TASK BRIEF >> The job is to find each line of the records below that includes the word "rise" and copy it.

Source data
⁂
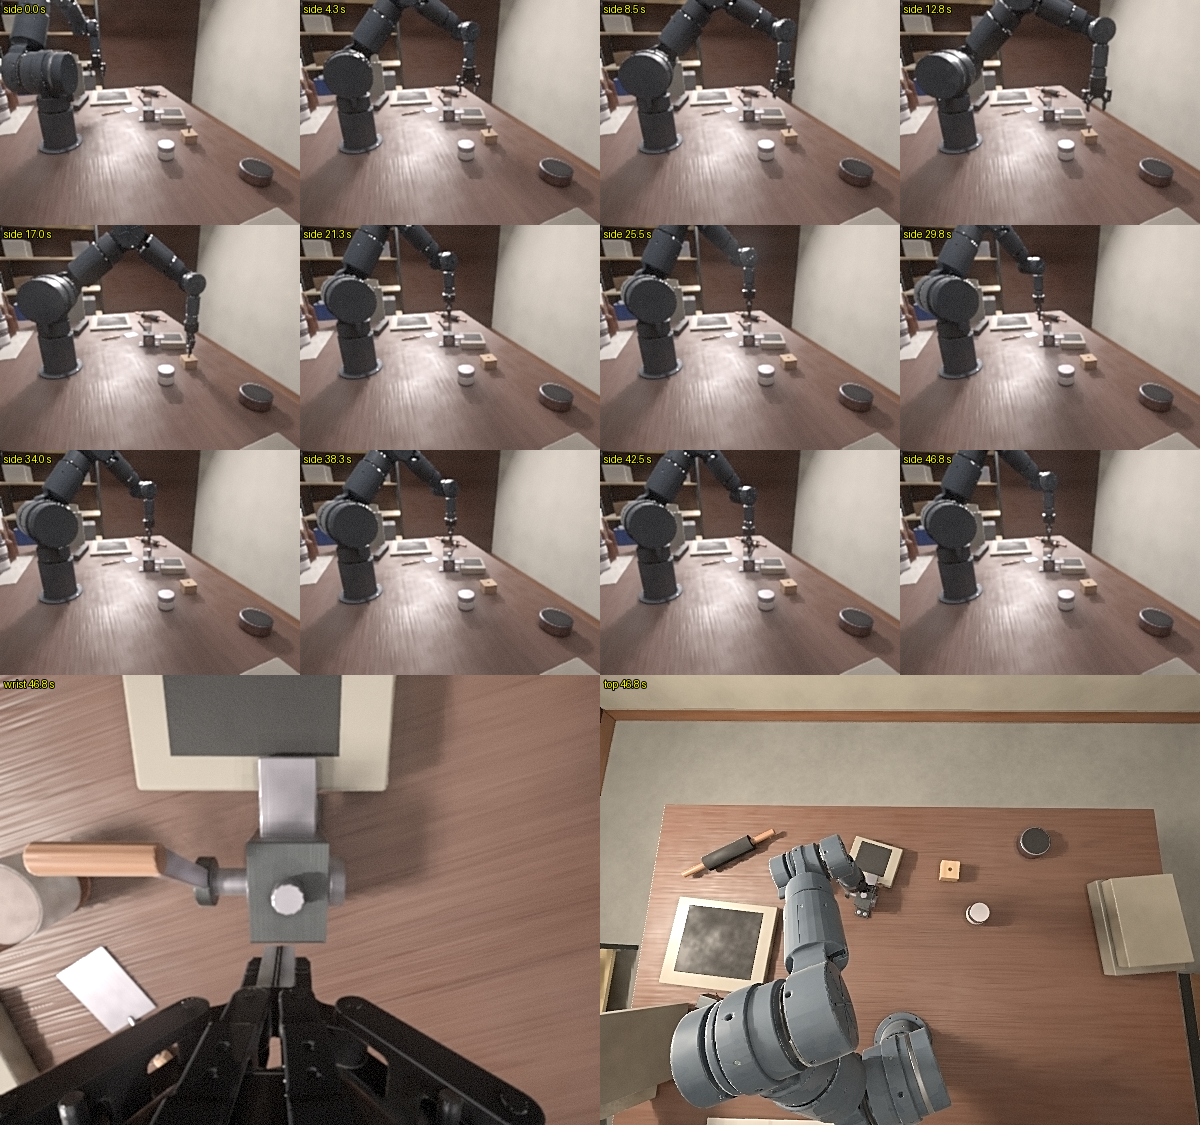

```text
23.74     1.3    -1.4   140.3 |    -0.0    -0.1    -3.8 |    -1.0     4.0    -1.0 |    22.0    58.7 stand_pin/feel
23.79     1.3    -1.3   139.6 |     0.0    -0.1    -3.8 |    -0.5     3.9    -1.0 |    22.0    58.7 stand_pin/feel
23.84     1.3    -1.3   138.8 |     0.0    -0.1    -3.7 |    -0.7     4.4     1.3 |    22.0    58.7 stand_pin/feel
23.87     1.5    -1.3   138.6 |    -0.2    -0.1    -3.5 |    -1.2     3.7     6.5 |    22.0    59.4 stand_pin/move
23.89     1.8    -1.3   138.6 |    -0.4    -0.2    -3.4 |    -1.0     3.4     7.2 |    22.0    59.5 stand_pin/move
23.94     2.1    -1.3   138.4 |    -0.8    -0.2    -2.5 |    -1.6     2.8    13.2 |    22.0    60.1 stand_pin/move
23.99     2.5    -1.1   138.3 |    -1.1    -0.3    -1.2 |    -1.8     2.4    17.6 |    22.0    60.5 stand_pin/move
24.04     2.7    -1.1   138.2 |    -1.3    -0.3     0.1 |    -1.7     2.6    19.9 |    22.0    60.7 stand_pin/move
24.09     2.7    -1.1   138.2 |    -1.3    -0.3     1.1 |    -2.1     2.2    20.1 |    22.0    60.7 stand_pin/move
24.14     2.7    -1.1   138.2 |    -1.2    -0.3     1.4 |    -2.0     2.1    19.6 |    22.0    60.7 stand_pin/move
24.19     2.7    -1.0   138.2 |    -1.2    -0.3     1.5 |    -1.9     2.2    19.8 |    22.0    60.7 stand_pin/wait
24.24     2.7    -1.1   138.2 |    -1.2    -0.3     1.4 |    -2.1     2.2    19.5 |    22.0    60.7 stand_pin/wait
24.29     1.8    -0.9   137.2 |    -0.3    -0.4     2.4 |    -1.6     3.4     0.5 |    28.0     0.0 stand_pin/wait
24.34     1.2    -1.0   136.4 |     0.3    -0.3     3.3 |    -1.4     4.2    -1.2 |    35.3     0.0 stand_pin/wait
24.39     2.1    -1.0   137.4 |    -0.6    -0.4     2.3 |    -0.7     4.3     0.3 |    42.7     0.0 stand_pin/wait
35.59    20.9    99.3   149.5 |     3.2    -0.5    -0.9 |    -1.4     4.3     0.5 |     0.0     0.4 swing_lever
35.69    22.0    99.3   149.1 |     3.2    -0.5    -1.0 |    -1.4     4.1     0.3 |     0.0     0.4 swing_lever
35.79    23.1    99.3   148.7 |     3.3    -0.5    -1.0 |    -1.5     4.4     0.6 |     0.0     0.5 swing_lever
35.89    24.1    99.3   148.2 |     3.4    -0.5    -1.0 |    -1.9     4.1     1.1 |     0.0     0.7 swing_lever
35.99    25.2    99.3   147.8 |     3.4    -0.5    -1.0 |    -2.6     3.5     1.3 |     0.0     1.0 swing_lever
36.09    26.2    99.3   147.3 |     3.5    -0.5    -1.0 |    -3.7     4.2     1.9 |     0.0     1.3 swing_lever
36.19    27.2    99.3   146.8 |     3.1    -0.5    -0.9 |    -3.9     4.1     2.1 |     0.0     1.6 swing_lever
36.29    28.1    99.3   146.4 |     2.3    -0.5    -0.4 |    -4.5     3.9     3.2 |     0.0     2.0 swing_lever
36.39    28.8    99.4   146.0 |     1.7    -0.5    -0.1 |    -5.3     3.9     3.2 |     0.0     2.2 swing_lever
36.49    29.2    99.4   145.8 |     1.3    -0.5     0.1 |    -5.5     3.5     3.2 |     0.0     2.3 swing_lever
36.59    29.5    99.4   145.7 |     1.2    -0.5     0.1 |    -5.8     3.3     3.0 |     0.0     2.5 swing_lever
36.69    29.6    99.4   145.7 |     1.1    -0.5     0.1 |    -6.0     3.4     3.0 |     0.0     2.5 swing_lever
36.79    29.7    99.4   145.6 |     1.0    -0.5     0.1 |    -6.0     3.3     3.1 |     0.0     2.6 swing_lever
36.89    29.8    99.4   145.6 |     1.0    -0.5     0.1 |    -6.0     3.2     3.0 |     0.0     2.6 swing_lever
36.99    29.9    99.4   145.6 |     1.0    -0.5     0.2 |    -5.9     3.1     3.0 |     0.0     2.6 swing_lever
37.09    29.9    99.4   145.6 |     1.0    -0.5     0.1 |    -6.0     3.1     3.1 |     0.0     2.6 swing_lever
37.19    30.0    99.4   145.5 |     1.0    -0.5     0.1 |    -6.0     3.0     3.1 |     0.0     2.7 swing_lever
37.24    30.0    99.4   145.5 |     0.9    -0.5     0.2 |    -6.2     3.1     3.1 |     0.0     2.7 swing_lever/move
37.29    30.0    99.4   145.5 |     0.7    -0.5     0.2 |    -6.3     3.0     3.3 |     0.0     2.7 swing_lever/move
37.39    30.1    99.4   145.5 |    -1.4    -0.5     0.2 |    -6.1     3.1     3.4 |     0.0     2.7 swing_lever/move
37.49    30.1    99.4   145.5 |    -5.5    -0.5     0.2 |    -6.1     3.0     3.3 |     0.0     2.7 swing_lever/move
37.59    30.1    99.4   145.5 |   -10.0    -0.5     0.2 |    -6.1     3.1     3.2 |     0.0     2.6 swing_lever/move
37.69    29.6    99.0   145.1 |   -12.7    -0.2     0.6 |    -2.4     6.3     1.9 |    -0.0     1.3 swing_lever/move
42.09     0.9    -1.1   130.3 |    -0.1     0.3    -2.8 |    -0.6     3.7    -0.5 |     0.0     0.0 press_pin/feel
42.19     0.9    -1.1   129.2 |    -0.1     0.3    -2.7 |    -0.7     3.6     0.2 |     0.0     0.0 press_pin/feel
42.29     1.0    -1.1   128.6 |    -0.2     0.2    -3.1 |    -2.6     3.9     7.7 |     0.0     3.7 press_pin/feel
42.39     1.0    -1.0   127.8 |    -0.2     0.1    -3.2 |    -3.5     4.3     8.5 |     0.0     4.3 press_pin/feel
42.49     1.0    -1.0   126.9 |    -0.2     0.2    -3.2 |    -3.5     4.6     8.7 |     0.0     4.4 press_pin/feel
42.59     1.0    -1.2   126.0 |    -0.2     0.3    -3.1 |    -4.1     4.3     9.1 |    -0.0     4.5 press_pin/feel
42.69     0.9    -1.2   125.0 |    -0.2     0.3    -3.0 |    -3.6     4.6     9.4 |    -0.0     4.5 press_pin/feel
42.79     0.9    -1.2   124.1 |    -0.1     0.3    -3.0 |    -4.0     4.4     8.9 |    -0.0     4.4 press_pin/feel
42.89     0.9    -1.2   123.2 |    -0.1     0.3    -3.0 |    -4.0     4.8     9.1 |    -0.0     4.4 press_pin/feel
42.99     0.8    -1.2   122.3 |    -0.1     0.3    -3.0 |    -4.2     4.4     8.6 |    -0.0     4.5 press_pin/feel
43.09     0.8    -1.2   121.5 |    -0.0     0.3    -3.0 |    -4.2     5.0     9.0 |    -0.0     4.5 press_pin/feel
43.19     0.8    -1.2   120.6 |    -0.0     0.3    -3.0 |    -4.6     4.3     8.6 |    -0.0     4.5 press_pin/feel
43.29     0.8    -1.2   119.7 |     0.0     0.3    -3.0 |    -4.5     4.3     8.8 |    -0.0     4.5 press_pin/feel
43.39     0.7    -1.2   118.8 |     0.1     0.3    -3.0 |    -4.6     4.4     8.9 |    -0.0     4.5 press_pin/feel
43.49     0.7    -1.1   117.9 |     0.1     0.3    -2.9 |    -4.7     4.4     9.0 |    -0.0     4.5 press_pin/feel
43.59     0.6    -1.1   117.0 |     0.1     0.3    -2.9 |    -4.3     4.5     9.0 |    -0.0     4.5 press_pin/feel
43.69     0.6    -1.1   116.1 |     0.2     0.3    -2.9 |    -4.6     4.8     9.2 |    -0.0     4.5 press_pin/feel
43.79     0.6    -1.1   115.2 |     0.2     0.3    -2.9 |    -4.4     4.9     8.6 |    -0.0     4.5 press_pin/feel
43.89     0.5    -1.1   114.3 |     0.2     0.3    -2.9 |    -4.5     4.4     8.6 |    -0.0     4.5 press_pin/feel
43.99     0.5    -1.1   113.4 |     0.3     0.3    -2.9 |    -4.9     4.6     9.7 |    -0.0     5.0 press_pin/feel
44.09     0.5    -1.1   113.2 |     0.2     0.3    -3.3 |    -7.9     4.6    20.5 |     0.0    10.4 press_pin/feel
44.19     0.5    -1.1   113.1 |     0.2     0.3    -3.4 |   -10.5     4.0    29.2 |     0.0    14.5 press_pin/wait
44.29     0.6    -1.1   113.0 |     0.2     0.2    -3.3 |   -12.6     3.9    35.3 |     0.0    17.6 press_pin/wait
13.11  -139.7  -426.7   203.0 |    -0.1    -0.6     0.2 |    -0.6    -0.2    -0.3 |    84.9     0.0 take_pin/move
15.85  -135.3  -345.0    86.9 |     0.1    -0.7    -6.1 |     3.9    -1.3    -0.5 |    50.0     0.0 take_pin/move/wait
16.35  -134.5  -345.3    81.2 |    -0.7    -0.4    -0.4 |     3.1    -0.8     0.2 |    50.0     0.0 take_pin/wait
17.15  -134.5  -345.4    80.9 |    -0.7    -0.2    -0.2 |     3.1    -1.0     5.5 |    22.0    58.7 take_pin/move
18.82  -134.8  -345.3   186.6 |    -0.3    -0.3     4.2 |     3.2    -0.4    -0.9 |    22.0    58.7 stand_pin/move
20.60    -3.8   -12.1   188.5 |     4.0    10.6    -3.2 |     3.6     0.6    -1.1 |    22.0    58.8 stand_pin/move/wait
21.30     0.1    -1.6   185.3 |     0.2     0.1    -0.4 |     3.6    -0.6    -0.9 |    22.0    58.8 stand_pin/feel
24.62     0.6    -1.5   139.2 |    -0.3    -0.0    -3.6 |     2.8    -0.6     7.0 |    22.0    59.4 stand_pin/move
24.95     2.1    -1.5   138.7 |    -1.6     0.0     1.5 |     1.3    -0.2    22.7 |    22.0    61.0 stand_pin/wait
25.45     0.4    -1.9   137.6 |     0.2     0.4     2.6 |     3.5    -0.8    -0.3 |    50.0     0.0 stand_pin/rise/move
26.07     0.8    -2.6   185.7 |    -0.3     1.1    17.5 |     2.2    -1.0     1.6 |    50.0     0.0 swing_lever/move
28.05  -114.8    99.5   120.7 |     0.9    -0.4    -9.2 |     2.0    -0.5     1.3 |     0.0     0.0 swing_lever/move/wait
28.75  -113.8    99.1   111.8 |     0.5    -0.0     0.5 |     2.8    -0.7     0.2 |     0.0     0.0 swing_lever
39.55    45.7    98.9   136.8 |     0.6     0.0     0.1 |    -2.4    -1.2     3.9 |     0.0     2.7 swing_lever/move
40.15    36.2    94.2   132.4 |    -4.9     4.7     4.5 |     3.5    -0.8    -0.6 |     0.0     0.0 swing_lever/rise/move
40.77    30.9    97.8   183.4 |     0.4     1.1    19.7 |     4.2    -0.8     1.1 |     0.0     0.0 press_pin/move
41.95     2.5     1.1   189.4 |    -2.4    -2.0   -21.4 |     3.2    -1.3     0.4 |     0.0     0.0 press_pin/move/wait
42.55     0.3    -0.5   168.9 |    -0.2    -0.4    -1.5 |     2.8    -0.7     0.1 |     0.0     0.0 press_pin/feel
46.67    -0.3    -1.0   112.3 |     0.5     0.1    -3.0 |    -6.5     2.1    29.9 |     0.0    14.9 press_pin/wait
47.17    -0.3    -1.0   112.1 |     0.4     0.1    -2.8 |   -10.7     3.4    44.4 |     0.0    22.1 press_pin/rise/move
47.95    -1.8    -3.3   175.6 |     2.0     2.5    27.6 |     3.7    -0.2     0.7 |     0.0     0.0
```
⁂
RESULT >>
25.45     0.4    -1.9   137.6 |     0.2     0.4     2.6 |     3.5    -0.8    -0.3 |    50.0     0.0 stand_pin/rise/move
40.15    36.2    94.2   132.4 |    -4.9     4.7     4.5 |     3.5    -0.8    -0.6 |     0.0     0.0 swing_lever/rise/move
47.17    -0.3    -1.0   112.1 |     0.4     0.1    -2.8 |   -10.7     3.4    44.4 |     0.0    22.1 press_pin/rise/move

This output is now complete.